Carol Fuller found that negative, lower streaming and labelling made children consciously choose to reject the labels and prove teachers wrong
Pupil identities
How individuals see themselves and how they are seen by others
Louise Archer found that working class students believe that in order to be successful they would have to change how they talked and presented themselves, otherwise 'posh places' like university was seen as 'not for the likes of us'. They believed education was about 'loosing yourself'
UCAS states that 18,900 students from the most disadvantaged backgroundsin England are off to university
Louise Archer - symbolic violence
Symbolic violence resulted in the working class students creating their own alternative ways of creating self-worth and status.
They did this by constructing meaningful identities by investing heavily in styles, especially branded clothing.
Style preferences were policed heavily by peer groups.
These street styles conflicted with school dress code and teachers labelled these students as rebellious .
Carol Fuller's study
Fuller studied a group of black girls in year 11 who were in lower streams but achieving highly.
They had no respect for teachers and didn’t conform to the ideal pupil. They valued education enough to push themselves to work harder and prove teachers wrong.

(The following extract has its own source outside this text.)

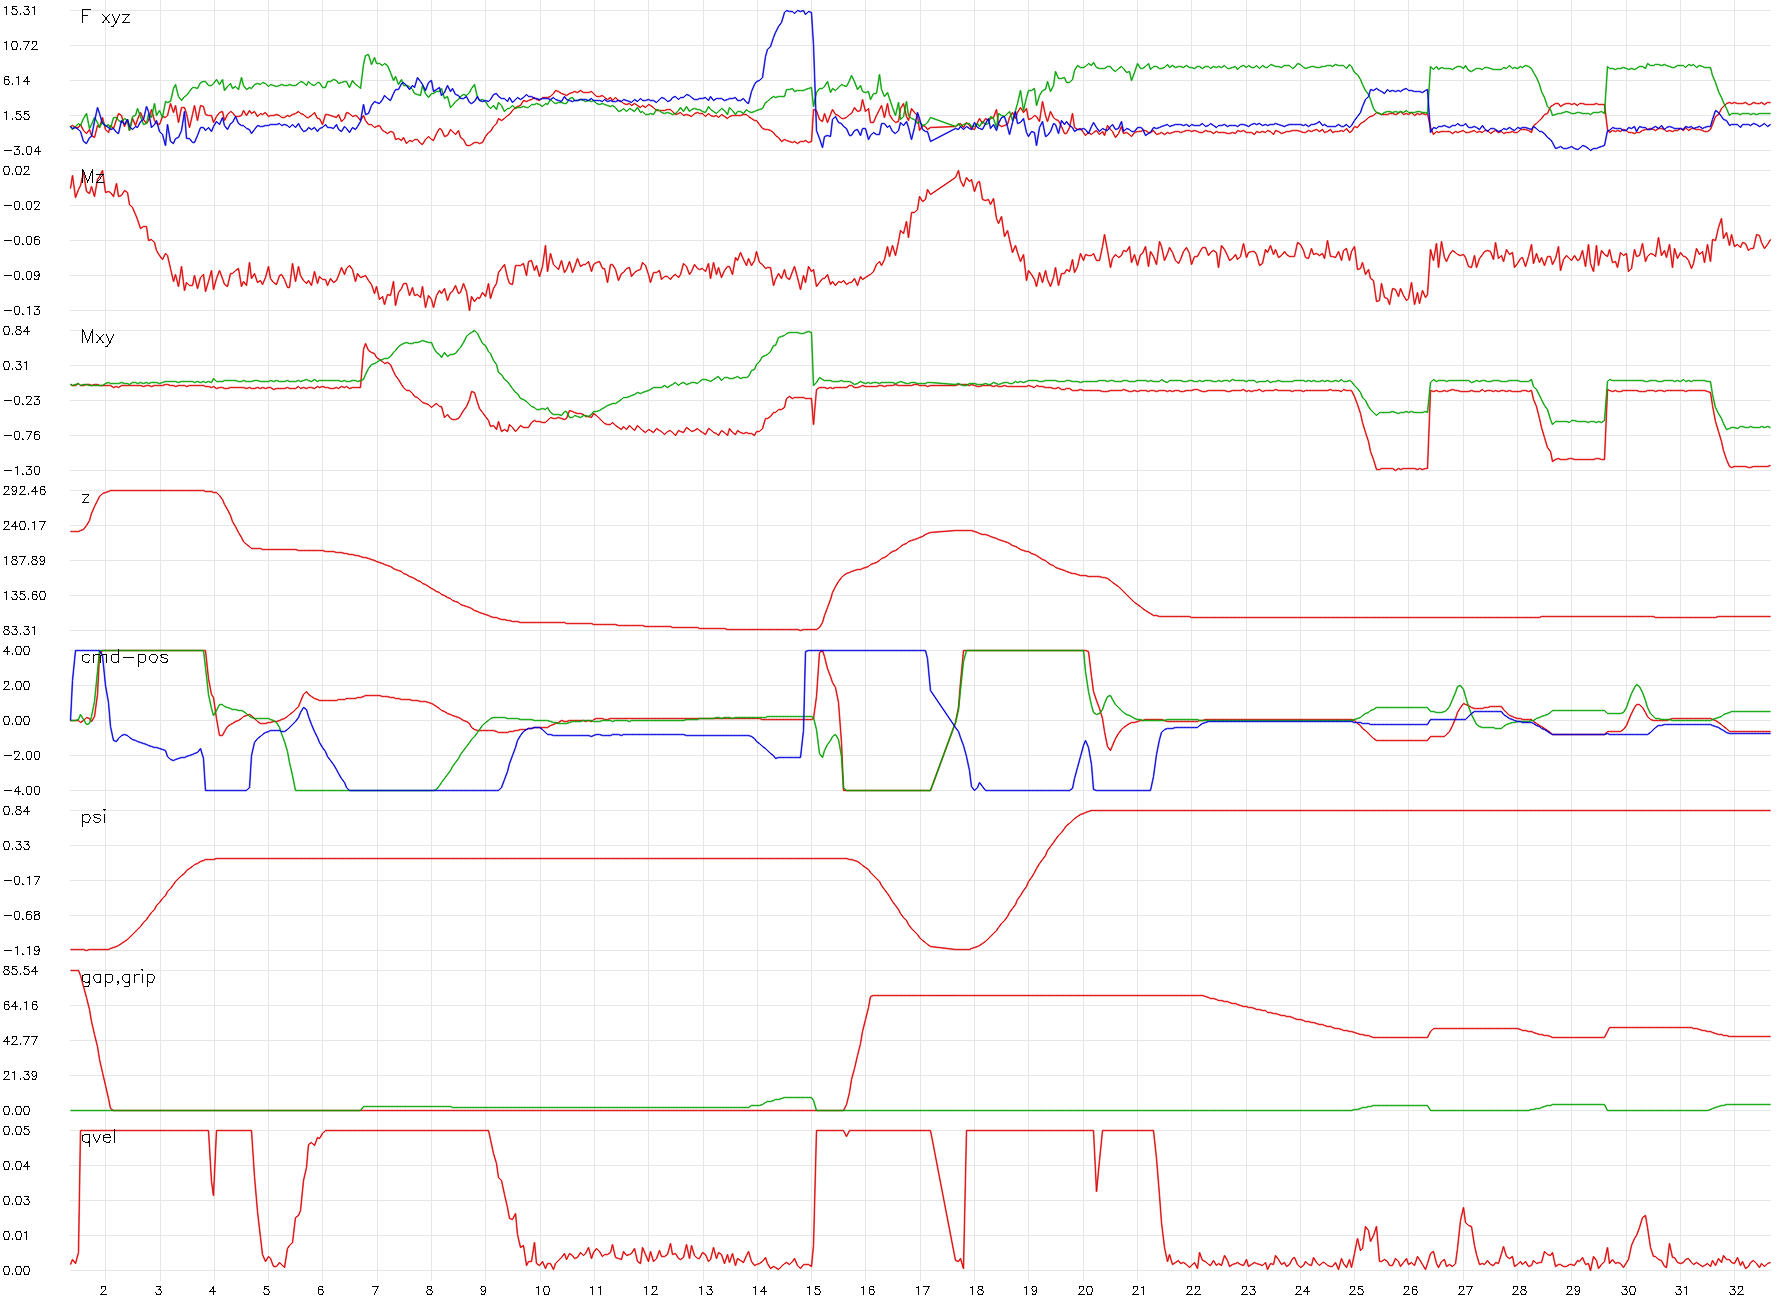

Fuller proved negative labels like ‘lazy’ can have the opposite effect and don’t necessarily lead to failure.
Paul Willis' study
Willis followed a group of 12 working class lads from their last 18 months of secondary school and their first few months into work. The lads had a negative attitude to school, they did as little work as possible and saw themselves as ‘superior’. They focussed on ‘having a laff’ to cope with the boredom they felt at school and in work. Clearly, they are just trying to cope with boredom and oppression instead of actively challenging it.
Colin Lacey's study
Immersed himself into school life to gain knowledge on how pupils polarised into pro and anti-school subcultures and the impact they had on their achievement.
Lacey said that students react and adapt to school in a wide variety of ways in which the school has attempted the label them. This relates to whether teachers see them as the ‘ideal pupil’.
Once within a subculture, pupils gain a sense of belonging and group identity within the schooling process.
Evaluation of pupil subcultures
Avoids putting the whole blame for education failure on the pupil, their family and their culture it is presented instead as the fault of the education system.
Limited in explanation as it does not explain why so many teachers hold similar views on what counts as an ‘ideal pupil’.